Tout cela permet de montrer sa « value » (valeur sociale). La value est nécessaire pour faire croire aux femmes qu’il y a de la « présélection » de la part des hommes, souligne un admin. Sous-entendu : tu as été choisie par un beau gosse, ma belle, sens-toi flattée et obligée de répondre. Josh, un membre, complète en commentaire : « La meuf doit sentir qu’elle doit MÉRITER d’avoir ton attention et ta valeur ! » Ce petit tips, ajoute-t-il, permet de ne pas « rendre la fille le centre de son univers TROP VITE » (sic).
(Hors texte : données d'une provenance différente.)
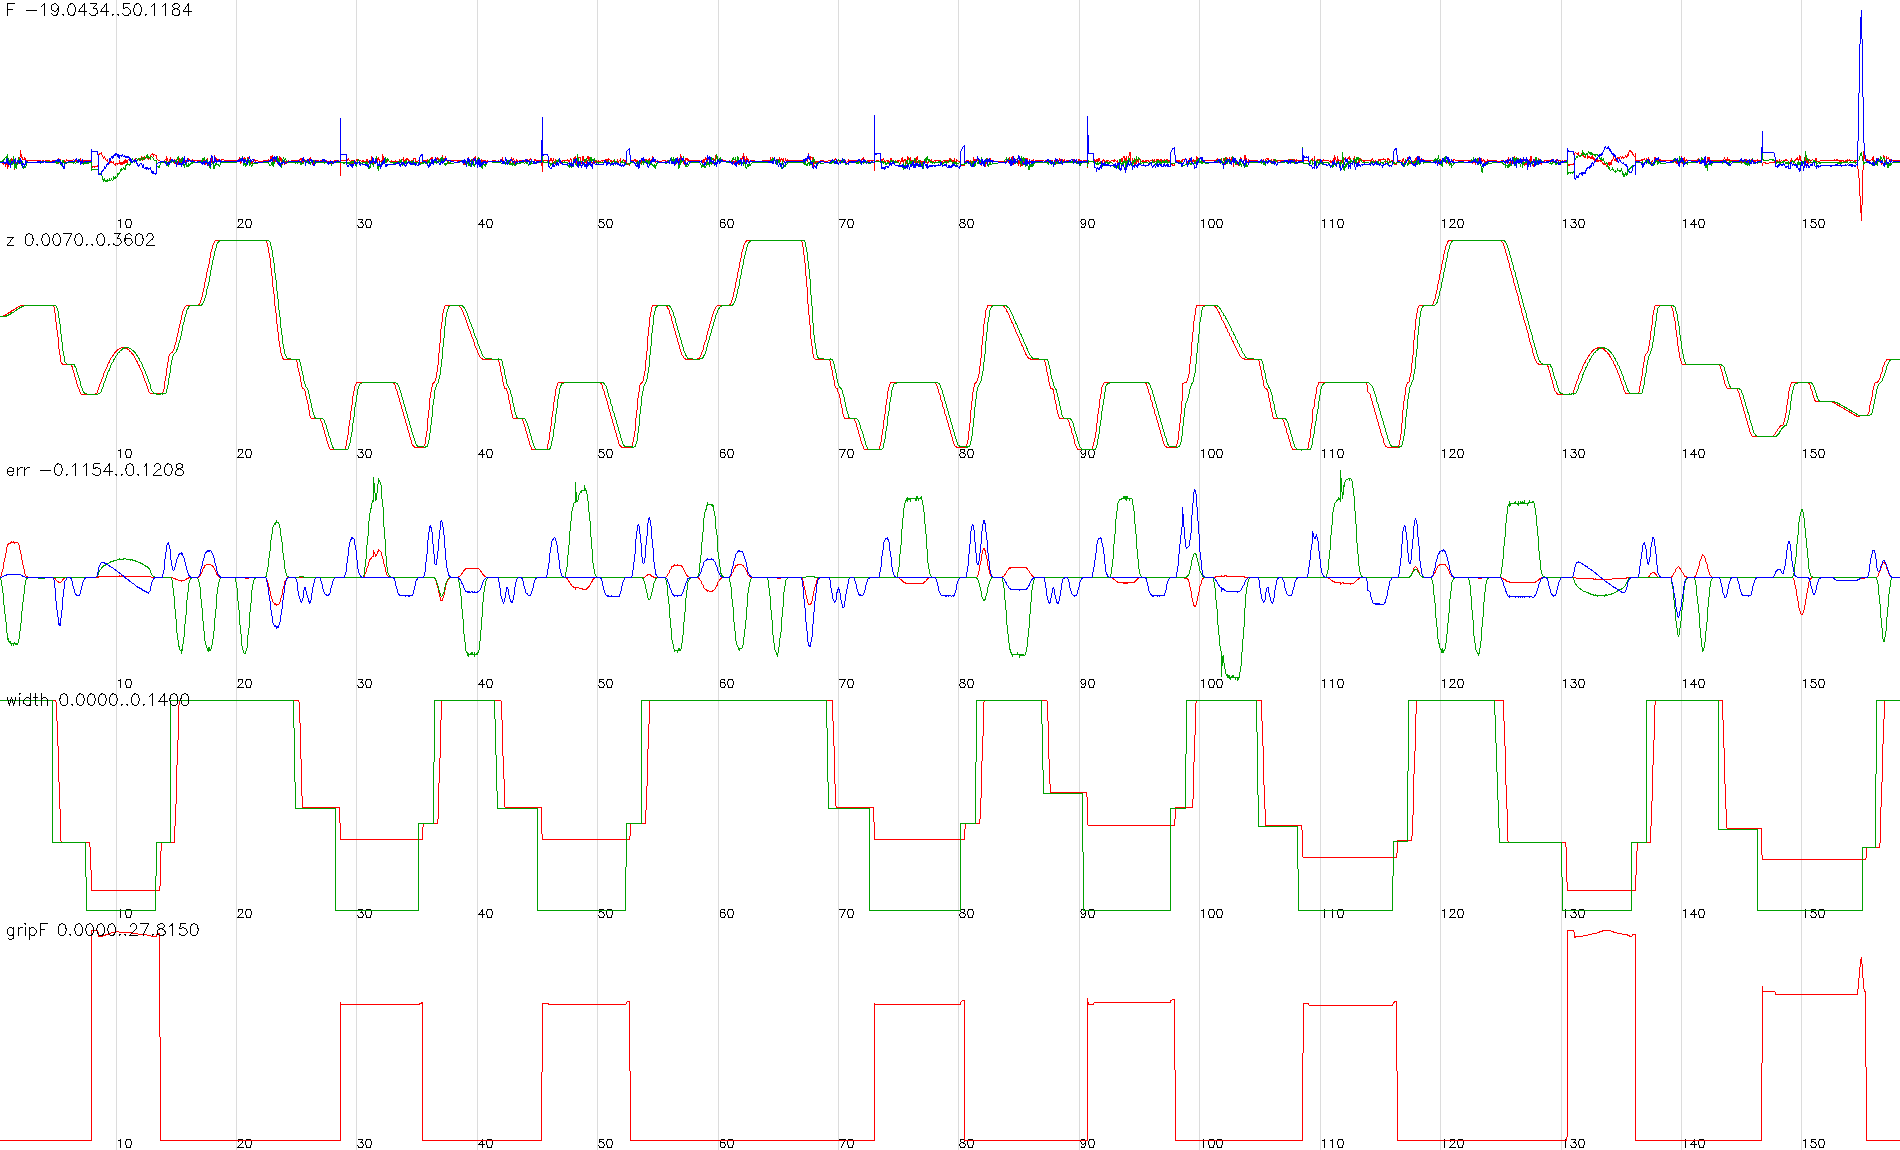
Parler de soi soi soi et encore soi doit créer ce qu’ils appellent le « prize frame » (le fait de se présenter comme le « prix » à gagner), technique censée augmenter les chances de close.
![« OVA » : on a infiltré la start-up nation des pick-up artists 5 EXEMPLE SEXU](https://www.causette.fr/wp-content/uploads/2021/05/EXEMPLE_SEXU-969x1024.jpg)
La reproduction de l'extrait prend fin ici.